Coconut Theory
In a tropical island, every one sleeps under a coconut tree.
He wakes up only when a coconut falls on his head once in a while. He eats the
coconut and goes back to sleep. He is lazy due to the nice weather (no need to
find shelter) and the nice resource (the coconut tree). He is happy and rich by
his own standard. However, he is lazy, fat, and stupid due to the lack of any need
to work, exercise, and think out of his ‘perfect’ environment.
The worst that happens to the natives is borrowing coconuts
from other natives with the coconut tree as collateral or cut down the coconut
true to make a canoe without plans on how to replenish coconuts in the future.
This is a simple theory. It can be used to explain how and
why many countries are rich, poor, and continue to be so. Let’s check how this
theory stacks up with countries.
U.S.A.
The U.S. is the richest country due to its developed
and highly educated citizens, hard-working immigrants and the huge natural
resources per capita (i.e. having a lot of coconuts in my theory). The U.S. is declining as we spend more time enjoying our wealth
(on credit – living beyond our means!) rather than creating more wealth (i.e.
eating up most of the coconuts and not planting new coconut trees in my
theory).
The wealth is equivalent to the
bountiful of coconut trees that were available originally and the many that
were planted by our ancestors.
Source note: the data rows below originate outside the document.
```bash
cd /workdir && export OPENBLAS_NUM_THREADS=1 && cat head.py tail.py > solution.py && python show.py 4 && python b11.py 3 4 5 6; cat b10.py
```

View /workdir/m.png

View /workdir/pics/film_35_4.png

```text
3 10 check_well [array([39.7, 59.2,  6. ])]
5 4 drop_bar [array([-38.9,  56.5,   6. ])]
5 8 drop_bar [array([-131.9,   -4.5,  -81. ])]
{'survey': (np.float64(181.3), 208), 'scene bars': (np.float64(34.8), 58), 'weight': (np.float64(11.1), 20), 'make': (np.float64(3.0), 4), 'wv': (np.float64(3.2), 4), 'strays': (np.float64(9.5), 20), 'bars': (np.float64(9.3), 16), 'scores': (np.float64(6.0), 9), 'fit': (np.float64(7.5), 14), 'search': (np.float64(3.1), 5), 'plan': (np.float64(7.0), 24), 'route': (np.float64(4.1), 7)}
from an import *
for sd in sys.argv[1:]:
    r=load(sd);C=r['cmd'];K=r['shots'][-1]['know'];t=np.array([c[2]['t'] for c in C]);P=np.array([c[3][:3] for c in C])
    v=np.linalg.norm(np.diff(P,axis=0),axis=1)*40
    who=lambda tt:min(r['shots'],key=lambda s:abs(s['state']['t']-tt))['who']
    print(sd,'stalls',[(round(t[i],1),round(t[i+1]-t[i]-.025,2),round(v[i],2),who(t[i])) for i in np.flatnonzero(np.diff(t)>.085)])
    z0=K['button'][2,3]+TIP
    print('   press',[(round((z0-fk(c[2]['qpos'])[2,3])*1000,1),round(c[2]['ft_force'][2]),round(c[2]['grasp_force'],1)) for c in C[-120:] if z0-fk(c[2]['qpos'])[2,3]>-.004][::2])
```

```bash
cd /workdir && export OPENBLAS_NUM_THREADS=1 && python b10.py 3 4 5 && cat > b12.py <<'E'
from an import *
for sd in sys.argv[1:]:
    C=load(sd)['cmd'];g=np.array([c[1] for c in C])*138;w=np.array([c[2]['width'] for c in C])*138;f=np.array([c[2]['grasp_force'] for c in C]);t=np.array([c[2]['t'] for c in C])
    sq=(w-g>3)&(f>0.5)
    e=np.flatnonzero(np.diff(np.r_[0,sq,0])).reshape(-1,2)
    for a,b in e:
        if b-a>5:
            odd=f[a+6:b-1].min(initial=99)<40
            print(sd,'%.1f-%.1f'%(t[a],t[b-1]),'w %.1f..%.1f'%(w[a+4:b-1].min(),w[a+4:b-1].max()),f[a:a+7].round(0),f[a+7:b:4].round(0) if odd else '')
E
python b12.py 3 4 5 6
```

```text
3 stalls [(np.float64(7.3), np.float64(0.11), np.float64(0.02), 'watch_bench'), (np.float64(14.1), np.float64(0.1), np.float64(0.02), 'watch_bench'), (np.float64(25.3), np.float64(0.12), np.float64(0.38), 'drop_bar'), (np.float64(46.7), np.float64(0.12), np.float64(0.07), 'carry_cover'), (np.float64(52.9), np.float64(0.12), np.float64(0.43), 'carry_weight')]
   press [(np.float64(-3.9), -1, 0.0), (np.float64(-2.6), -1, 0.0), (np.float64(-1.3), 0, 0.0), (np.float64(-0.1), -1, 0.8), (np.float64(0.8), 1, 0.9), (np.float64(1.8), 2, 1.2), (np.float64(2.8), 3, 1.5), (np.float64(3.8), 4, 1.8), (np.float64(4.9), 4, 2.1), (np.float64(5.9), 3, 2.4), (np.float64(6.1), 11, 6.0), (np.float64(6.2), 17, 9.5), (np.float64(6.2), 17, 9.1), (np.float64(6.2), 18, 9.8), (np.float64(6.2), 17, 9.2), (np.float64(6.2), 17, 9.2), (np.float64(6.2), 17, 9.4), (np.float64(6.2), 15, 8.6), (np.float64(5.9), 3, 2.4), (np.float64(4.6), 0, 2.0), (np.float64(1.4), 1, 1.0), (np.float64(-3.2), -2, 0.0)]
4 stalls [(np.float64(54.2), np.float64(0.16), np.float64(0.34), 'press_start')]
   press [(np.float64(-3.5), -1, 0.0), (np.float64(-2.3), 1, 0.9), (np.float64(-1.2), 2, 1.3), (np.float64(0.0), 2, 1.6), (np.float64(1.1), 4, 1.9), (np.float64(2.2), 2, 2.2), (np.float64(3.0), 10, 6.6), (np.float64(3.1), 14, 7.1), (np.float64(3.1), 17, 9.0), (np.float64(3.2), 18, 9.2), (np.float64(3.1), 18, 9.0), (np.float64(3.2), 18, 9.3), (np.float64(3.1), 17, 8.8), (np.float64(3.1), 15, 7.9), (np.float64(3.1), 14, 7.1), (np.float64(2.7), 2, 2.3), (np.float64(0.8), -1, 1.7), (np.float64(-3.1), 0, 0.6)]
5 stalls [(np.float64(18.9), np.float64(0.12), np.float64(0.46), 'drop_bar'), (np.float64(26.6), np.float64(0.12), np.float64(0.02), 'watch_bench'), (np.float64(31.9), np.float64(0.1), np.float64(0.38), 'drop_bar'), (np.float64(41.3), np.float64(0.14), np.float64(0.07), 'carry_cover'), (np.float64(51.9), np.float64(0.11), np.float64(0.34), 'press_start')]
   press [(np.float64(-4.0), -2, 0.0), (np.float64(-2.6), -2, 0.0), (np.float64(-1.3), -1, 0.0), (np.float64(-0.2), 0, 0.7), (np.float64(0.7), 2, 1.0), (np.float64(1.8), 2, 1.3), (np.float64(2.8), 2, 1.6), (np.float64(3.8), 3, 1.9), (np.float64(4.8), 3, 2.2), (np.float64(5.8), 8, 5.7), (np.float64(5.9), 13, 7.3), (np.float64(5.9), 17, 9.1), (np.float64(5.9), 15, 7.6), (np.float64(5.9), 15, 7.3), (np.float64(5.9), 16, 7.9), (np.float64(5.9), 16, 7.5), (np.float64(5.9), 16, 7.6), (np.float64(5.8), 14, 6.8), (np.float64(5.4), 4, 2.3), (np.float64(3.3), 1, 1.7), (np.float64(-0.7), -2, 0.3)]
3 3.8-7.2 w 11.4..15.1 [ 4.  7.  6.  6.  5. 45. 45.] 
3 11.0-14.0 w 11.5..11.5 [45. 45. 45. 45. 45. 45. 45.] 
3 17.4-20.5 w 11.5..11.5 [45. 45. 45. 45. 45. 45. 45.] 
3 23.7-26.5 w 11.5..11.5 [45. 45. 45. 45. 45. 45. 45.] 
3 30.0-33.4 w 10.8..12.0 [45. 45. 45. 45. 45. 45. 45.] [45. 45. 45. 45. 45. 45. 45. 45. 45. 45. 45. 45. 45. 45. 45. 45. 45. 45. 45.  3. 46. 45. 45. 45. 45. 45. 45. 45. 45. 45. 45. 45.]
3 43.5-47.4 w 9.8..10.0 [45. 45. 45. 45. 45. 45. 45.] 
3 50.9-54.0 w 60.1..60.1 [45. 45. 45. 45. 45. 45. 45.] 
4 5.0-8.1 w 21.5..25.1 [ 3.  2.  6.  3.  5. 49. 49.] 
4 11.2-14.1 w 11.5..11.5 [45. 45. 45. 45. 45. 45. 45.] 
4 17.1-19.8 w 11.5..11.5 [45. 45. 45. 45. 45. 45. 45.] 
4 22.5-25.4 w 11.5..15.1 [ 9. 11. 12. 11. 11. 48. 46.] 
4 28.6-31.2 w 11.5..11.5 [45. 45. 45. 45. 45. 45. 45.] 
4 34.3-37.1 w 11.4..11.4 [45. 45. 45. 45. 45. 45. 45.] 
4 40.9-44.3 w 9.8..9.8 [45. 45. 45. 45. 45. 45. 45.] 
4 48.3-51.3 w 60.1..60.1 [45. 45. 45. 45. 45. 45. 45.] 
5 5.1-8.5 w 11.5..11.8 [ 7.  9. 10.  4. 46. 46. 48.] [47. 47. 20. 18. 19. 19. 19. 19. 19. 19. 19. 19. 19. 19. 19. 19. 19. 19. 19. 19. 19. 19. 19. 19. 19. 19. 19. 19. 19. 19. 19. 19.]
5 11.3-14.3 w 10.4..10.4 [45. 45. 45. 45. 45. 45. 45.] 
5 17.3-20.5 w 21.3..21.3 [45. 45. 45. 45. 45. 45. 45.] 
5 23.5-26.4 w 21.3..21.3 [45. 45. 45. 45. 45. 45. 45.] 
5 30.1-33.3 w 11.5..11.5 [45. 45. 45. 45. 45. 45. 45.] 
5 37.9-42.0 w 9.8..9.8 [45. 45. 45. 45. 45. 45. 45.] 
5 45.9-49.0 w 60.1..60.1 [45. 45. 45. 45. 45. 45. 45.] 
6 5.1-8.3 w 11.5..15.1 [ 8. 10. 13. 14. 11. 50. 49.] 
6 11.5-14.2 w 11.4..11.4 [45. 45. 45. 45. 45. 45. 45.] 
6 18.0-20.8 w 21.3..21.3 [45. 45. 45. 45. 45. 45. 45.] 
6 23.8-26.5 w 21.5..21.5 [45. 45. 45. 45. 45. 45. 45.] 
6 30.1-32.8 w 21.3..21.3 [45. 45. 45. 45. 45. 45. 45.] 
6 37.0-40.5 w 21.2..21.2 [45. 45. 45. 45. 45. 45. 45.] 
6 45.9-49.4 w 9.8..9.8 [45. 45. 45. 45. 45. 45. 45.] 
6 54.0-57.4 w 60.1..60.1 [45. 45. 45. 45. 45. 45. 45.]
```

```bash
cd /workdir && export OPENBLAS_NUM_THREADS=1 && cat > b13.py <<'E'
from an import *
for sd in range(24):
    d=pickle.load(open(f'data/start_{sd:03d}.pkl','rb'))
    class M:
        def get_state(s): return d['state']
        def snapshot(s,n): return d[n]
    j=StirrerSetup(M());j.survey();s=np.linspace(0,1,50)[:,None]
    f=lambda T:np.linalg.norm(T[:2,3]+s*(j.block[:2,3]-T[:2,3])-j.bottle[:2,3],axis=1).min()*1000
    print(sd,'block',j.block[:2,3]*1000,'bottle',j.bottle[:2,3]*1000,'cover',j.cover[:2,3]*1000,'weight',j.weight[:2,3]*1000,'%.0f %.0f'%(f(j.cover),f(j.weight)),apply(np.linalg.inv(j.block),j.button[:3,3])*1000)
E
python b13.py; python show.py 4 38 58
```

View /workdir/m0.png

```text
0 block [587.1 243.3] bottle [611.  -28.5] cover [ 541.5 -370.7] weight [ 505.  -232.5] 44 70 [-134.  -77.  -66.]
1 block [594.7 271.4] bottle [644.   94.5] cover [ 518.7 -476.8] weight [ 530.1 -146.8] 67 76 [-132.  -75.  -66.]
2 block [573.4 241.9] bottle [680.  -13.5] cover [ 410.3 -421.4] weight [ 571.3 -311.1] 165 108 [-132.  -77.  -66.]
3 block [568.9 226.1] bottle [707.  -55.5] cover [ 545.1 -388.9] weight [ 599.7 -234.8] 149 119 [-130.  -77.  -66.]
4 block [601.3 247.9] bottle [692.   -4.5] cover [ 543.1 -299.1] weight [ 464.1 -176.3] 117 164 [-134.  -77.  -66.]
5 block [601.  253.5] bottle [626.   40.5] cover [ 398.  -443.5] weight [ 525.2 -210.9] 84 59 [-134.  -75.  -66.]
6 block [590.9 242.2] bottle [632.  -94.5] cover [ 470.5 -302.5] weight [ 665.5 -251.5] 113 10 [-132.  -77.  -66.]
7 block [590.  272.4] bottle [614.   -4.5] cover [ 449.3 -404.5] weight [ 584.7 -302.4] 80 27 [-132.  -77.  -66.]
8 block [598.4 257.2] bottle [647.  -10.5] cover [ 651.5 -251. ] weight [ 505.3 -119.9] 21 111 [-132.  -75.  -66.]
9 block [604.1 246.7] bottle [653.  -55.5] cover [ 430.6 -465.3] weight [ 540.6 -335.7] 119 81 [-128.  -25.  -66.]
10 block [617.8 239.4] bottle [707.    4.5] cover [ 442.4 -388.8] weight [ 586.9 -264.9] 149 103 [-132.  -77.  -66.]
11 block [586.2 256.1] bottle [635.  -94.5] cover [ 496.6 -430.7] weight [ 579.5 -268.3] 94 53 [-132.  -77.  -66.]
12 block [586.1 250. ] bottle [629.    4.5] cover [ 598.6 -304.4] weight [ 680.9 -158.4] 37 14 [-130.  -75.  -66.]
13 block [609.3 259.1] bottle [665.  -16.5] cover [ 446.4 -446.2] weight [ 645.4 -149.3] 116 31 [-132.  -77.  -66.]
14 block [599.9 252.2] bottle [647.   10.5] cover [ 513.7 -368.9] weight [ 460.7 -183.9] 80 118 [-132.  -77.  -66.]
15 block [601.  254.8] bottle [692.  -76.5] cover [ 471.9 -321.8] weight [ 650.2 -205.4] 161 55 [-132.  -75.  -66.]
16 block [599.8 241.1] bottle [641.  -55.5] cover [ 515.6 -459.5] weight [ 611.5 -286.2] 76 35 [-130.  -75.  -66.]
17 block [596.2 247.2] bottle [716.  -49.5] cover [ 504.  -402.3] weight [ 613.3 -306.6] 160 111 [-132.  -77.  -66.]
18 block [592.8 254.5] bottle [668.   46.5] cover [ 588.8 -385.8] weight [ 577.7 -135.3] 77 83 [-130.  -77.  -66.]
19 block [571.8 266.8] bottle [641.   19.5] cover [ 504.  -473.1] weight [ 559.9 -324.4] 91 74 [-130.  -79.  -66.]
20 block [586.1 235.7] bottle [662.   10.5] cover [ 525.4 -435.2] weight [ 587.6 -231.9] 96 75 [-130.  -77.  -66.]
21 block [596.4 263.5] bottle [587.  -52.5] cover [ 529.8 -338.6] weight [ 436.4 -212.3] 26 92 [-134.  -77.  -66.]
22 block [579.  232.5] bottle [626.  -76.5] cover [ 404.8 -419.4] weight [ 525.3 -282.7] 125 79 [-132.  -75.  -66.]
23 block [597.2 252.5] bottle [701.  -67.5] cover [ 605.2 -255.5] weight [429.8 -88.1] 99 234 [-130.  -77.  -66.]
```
There were fewer natives to consume the total
number of coconuts, so there was a surplus of coconuts grown, eventually to be
given away (as welfare and entitlements).
Because of WW2, most coconut trees in
the world were destroyed while ours were fine. We were rich to ship our better
coconuts to the rest of the world.
God gave us natural resource, good soil
and climatic wealth (coconuts hidden under the sand) and hopefully we continue
to be wealthy.
Norway
Norway is the richest to its size group
(3 millions) while Brunei is richest in its own category. Norway has more money
than God because of its intelligently governed oil wealth, so everything
works better there. I hate to compare any country to Norway as most likely we
are comparing Apples to Melons.
From its long coast line Norway has rich
off-shore oil fields and abundant fish exports which is second in the world--
only 6% of its export, after China but far, far #1 per capita wise. Because of
the world's oil addition and food dependence secures its income flow.
Peru has a long coast line, but it is not wealthy. My theory
does not apply fully here, as there are exceptions. It could be Norway’s
educated citizens, close location to its trade partners and buying assets
around the world. The dividend payments allow Norway to prosper for decades.
They have about 600 billion sovereign fund to be shared by 3 million citizens.
Simple math!
Iceland
Some smart guys suggested cutting down all the coconut
trees to make canoes so they can earn a rich life by fishing. The world loans
them with coconuts. When the fishing fails, their land is lost with no coconuts
and no coconut trees left. Do not bet all the coconuts in one venture.
Singapore and SE Asia
Singapore is rich due to its important location for the sea
route for trade and commerce, as well as being the cultural intersection
between the east and the west and its industrious citizens (most are Chinese).
When the hard-working folks land to a land of coconuts (i.e. resources), they
are natural to be rich.
Mekong River
is a good resource providing fishing, irrigation, transportation, and fertile
land in the delta for SE Asia. Hence, SE Asia should be rich, and at the same
time attract hard-working immigrants from India and China to enhance their
wealth.
Japan
Japan has few
natural resources. Its only resource is the educated and hard-working citizens.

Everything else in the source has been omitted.